Here in Washington today, Melinda Gates took the stage at a global health conference and called on world leaders to step up their commitment to improving care for mothers and children. And to show her commitment, she announced a grant worth one and a half billion dollars from the Bill and Melinda Gates Foundation.

Ms. MELINDA GATES (Co-Chair and Trustee, Bill and Melinda Gates Foundation): It's not that the world doesnt know how to save the 350,000 women every year that die in childbirth. And it's not that we dont know how to save those three million newborns who die every year. It's that we haven't tried hard enough.

BLOCK: The Gates' grant will help fund a number of projects in the developing world, among them: nutrition programs, staff training and the expansion of family planning services.

Ms.

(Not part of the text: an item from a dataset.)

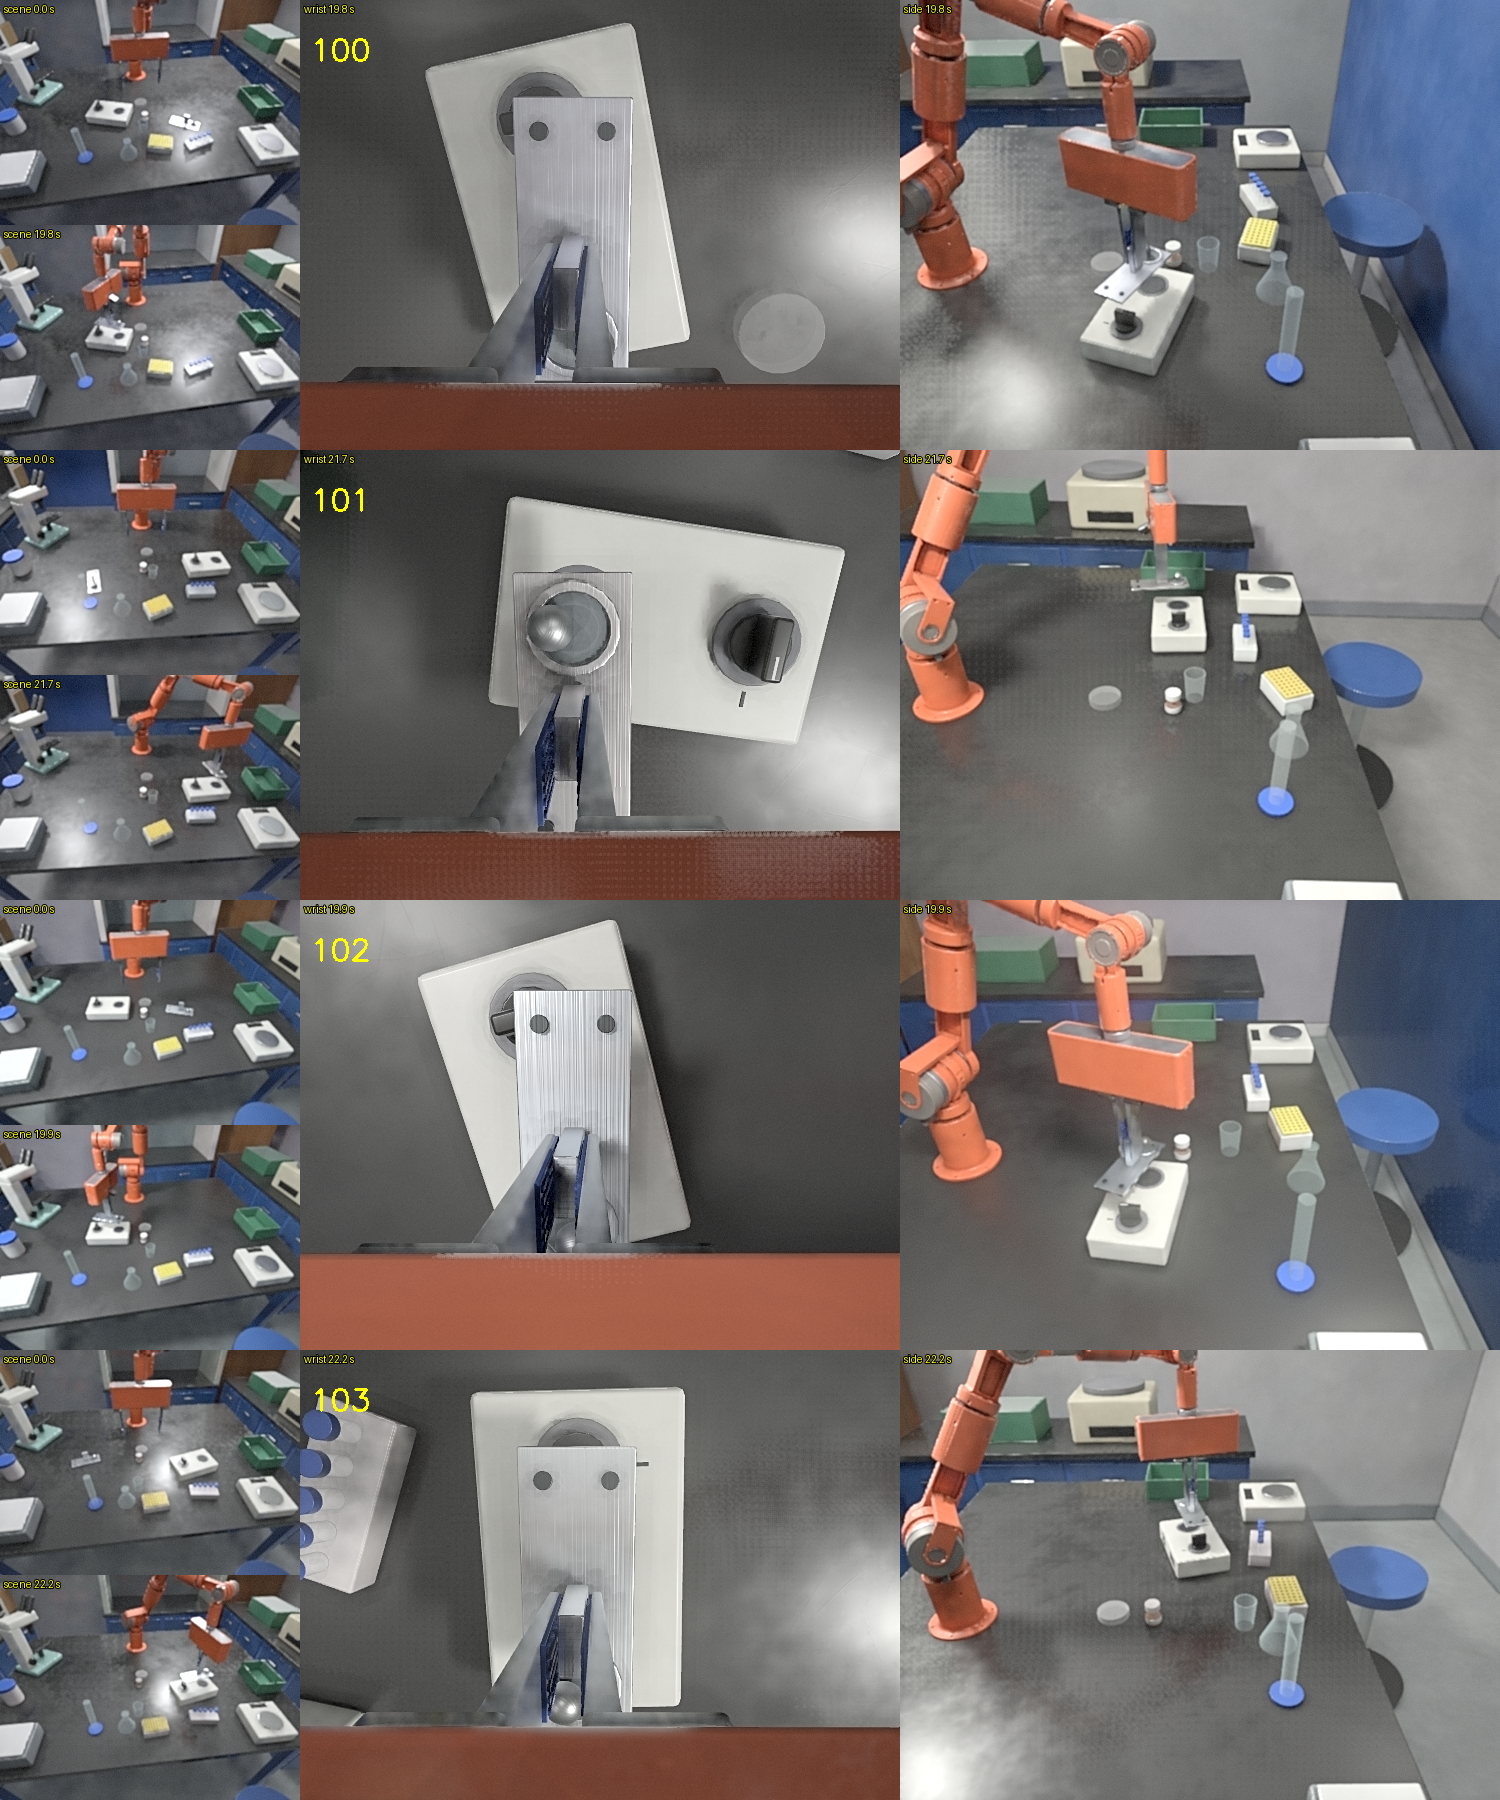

GATES: There are safe and effective tools that help a woman plan when to get pregnant and when not to. And quite simply, it's reckless to prevent women from using them.

BLOCK: Our colleague Michele Norris talked with Melinda Gates shortly after her address at the Women Deliver Conference.

MICHELE NORRIS, host:

Melinda Gates, thank you so much for making time for us.

Ms. GATES: Thank you.

NORRIS: You know, you talked about in the speech you just delivered, that policymakers dont always put the needs of women and children at the top of the agenda. Are you willing to use not just your money but your influence to cajole or try to influence people who dont always attend to the needs of women and children?

Ms. GATES: Absolutely. Bill and I are both going to put our voice behind that issue. We both travel to a whole host of developing nations every single year. And while we're there, we meet with the prime ministers and the presidents and the vice presidents. And we say, if it's already on the agenda, we talk to them about what they're doing, how they're seeing that go. If it's not on the agenda, I will bring it up and say, do you understand that your neighboring countries are doing this and look at the progress they're getting. It's possible.

NORRIS: One of the things youve talked about is family planning and you describe it as a basic right. But thats not a basic right everywhere. How do you overcome the cultural obstacles in places where women dont have that kind of basic right, where they don't have access to contraception, and the idea of even thinking about contraception would be anathema in their communities?

Ms. GATES: Well, in a lot of the communities I visit, which has really surprised me, women both know about their reproductive rights, and they are beginning to have the tools. And so a lot of times, you'll go into a country where they'll have supply-chain issues, where they might have had it nine months ago, and now the women can't get it. The women are absolutely begging for the tools.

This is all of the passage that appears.